Scotus has often been accused by certain people of violating the Council of Vienne's censure of Olivi's position on the plurality of substantial forms. Thomists would have us belive that Vienne endorsed the Thomistic unicity of substantial form, though Ludwig Ott believes that the Council was only censuring an extreme view, not affirming the Thomistic view and closing the discussion. At issue is the relation of the intellective soul to the body. According to Ott (p. 97 of the "Fundamentals"), the intellective soul is the per se form of the body.
Scotus' view in
Ordinatio IV is that there are two substantial forms in the human composite, the intellective soul and the form of the body. He sees humans as being consituted by a series of potency-act relationships, a situation in which lower elements (bones, organs) are in potency to higher, more complex elements. The top of this little pyramid is the intellective soul which brings the ultimate actuality to the substance. He is aware of the Thomistic position and criticizes it extensively. In short, he denies Thomas' view that there can be only one substantial form per
esse, instead holding that all these various grades of form have a partial
esse, which join together to form the single, complete
esse of the substance. In these discussions he is also quite clear that the intellective soul is the form of the body, though there is also a mediate actuality of the body as such, the forma corporeitatis (which, I think can better account for such things as organ transplants or persistent vegetative states than can the Thomistic view, to say nothing of the rather absurd consequence in the latter view that upon death the substanial form of a man is replaced by the numerically different substantial form of a corpse).

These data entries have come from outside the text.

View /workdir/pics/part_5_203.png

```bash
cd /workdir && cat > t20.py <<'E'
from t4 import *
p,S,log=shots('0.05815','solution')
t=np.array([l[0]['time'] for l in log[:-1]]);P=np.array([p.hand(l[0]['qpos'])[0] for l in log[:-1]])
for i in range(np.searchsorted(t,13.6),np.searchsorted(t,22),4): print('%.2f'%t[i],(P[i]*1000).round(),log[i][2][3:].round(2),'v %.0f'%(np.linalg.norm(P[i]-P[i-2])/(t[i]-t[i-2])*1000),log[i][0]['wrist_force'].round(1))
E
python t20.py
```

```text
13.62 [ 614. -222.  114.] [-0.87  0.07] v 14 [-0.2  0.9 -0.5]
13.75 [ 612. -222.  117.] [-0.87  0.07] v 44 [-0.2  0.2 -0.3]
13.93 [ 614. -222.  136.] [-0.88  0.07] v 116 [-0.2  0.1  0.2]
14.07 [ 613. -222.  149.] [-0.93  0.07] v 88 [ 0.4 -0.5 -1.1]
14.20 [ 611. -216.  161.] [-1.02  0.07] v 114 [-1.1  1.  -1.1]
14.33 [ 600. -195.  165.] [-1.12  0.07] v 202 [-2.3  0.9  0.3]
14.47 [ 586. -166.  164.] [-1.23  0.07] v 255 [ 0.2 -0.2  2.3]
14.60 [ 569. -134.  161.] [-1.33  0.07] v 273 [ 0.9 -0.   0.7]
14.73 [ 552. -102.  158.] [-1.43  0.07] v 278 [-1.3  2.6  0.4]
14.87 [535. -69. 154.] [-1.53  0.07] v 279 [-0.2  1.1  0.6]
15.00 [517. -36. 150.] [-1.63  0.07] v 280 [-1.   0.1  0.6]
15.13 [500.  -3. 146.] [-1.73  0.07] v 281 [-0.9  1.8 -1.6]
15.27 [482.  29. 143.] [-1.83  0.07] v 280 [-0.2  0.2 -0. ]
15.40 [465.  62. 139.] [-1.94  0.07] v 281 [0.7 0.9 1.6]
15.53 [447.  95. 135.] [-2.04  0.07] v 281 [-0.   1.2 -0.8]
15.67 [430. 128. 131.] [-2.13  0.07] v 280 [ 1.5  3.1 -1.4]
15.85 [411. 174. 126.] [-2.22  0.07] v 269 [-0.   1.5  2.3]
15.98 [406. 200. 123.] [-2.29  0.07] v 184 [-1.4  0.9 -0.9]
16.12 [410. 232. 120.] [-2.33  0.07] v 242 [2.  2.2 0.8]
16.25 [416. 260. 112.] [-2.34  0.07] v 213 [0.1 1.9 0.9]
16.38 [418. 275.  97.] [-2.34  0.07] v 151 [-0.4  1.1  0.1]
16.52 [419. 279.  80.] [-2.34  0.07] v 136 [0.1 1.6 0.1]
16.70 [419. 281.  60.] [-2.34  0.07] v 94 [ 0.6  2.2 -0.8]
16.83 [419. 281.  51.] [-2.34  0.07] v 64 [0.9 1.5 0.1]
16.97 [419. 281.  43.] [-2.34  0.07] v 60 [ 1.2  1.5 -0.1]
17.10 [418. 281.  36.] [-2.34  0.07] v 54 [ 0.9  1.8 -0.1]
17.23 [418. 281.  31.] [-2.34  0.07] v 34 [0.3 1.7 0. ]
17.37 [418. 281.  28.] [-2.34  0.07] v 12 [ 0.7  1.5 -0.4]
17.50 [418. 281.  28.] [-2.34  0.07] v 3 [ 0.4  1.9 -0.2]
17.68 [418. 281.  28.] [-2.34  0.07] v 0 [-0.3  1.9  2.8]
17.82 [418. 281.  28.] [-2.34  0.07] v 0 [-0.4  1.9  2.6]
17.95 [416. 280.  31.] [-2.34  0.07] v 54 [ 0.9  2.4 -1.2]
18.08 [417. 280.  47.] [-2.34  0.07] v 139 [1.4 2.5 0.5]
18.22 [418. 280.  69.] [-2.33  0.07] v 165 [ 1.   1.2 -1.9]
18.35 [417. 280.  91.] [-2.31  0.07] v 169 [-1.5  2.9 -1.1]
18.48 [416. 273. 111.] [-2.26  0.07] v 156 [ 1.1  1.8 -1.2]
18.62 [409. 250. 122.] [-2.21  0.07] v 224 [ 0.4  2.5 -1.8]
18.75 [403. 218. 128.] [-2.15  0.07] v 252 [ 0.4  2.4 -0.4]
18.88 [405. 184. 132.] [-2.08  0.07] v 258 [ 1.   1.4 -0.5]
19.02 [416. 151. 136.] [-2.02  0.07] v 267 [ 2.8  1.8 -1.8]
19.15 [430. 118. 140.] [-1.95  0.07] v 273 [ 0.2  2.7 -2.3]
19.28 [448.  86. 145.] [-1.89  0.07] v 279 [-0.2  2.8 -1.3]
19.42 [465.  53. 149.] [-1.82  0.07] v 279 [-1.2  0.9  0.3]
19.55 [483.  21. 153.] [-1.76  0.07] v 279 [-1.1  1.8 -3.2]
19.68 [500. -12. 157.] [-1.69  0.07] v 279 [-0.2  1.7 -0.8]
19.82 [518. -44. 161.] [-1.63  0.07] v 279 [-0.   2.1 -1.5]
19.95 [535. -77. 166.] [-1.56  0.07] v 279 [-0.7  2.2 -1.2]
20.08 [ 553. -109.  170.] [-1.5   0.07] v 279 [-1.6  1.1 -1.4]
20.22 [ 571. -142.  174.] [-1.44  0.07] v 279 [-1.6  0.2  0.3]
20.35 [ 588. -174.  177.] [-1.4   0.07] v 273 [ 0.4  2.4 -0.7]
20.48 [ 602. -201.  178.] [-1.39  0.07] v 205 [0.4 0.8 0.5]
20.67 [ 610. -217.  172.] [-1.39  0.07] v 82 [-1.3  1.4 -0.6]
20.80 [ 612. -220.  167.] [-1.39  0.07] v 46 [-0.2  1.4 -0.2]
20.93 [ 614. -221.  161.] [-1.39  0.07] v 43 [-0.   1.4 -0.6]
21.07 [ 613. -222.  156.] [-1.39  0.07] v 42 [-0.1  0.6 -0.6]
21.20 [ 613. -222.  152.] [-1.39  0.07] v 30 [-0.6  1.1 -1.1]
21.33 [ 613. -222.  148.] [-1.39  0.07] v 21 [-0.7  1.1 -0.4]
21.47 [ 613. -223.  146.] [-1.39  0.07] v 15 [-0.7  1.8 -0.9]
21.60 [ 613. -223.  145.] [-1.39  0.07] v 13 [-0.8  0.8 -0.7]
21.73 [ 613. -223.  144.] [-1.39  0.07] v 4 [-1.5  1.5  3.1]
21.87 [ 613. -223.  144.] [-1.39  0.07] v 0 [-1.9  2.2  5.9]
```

I came across the following passage in
Reportatio IA, which is also quite explicit on the role of the intellective soul to the body (d.2 pars 3 q.4 n 218-219); the general context is that he is giving four arguments for there being no contradiction between holding that there is a unity of essence with trinity of persons
in divinis. This consitutes his third argument.
"Tertio hoc idem declaratur ex ratione infinitatis divinae. Et pono exemplum familiarius de anima intellective quae tota est in toto et tota in qualibet parte, ita quod in anima perfectionis est quod sine sui divisione det esse totale pluribus partibus corporis eo quod tota in toto etc. Et in hoc excedit omnes formas materiales quae certam partem corporis perficiunt.
Tria autem sunt imperfectionis in anima intellectiva prout perficit corpus. Primo quod dat esse per informationem materiae; secundum quod non dat totale esse corpori, sed esse partiale ut esse intellectum; tertium quod plures partes eiusdem totius quas perficit, sunt distinctae realiter eo quod non dat partibus distinctis alicuius tertii esse. Ergo ablatis isti imperfectionibus, reservando quod est perfectionis in ea, possible est manuduci in aliam essentiam quae det esse totale, non per informationem, pluribus distinctis quae non sunt partes alicuius totius et quae erunt per se subsistentes. Et sic potest intelligi una essentia numero esse in tribus personis."
Translation:
Third, this same conclusion is declared from the notion of divine infinity. And I give a more familiar example about the intellective soul, which is total in the total and total in every part so that in the soul it is of perfection that without division of itself it gives total being to many parts of the body, because it is total in total, etc. And in this it exceeds all material forms which perfect a certain part of the body.
Three things are of imperfection in the intellective soul insofaras it perfects a body. First that it gives being through the information of matter; second that it does not give total being to the body, but partial being as intellectual being [esse intellectum]; third that many parts of the same whole which it perfects, are distinct really because it does not give to distinct parts the being of some third thing. Therefore with those imperfections removed, and by reserving what is of perfection in it, it is possible to think of another essence which gives total being, not by informing, to many distinct things which are not parts of some whole and which would be subsisting per se. And so can be understood the idea of an essence one in number with three persons.